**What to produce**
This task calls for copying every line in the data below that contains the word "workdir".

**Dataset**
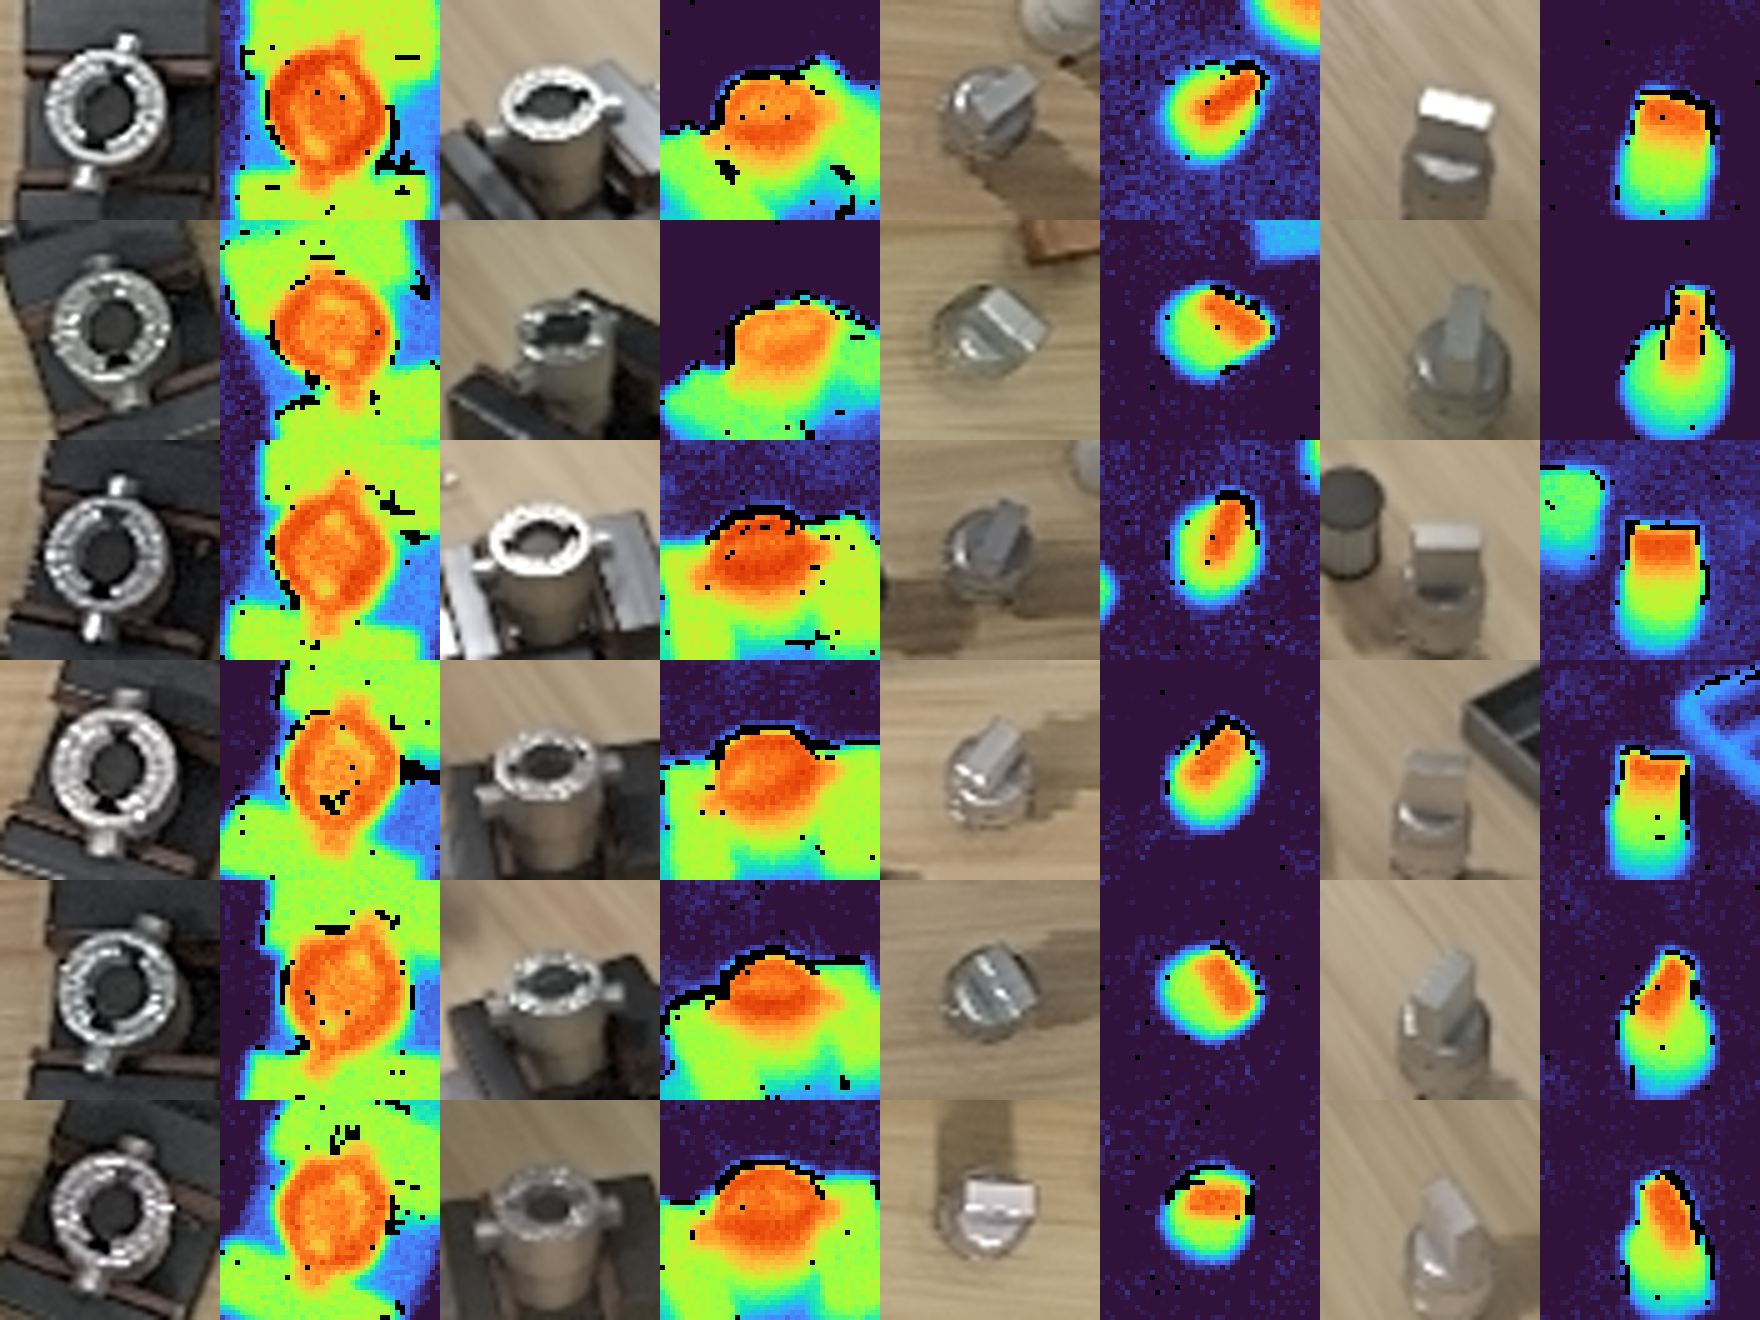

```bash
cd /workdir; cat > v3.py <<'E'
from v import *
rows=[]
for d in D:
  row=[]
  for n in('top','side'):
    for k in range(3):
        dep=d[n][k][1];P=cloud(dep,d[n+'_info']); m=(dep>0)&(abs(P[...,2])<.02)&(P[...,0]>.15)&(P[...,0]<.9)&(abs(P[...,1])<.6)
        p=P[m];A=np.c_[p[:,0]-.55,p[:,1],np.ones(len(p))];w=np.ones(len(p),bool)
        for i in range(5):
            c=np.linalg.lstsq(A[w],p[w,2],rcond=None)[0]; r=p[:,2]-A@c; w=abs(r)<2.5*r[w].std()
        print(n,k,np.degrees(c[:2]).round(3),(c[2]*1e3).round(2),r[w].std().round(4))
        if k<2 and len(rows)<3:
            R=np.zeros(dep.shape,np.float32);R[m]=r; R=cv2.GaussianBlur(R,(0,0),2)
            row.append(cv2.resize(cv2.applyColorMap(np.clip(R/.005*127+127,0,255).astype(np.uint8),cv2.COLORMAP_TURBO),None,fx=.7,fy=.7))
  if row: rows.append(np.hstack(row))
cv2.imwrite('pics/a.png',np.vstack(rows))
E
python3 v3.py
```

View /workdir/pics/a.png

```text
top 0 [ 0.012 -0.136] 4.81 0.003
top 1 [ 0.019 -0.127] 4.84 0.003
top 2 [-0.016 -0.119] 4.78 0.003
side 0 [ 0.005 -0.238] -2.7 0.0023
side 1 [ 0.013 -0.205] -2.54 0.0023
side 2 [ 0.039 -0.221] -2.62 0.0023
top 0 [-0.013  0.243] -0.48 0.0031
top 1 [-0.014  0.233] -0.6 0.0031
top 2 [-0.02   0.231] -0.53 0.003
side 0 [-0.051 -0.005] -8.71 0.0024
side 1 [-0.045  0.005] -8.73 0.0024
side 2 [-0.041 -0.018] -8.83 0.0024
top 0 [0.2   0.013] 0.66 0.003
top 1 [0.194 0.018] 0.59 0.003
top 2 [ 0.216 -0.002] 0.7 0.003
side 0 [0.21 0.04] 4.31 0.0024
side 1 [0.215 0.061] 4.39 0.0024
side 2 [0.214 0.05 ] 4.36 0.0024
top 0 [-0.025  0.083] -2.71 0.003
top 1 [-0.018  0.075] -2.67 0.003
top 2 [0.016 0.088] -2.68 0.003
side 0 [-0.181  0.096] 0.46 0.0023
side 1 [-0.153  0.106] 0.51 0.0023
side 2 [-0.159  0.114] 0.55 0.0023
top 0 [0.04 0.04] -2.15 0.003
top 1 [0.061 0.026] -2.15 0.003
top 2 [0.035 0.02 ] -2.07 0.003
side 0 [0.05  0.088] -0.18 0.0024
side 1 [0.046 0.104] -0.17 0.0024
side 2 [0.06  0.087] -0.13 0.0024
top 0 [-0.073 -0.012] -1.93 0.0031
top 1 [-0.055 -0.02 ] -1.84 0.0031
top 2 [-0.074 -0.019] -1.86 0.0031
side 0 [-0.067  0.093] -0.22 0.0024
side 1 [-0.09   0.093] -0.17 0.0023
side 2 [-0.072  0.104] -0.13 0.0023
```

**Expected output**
cd /workdir; cat > v3.py <<'E'
View /workdir/pics/a.png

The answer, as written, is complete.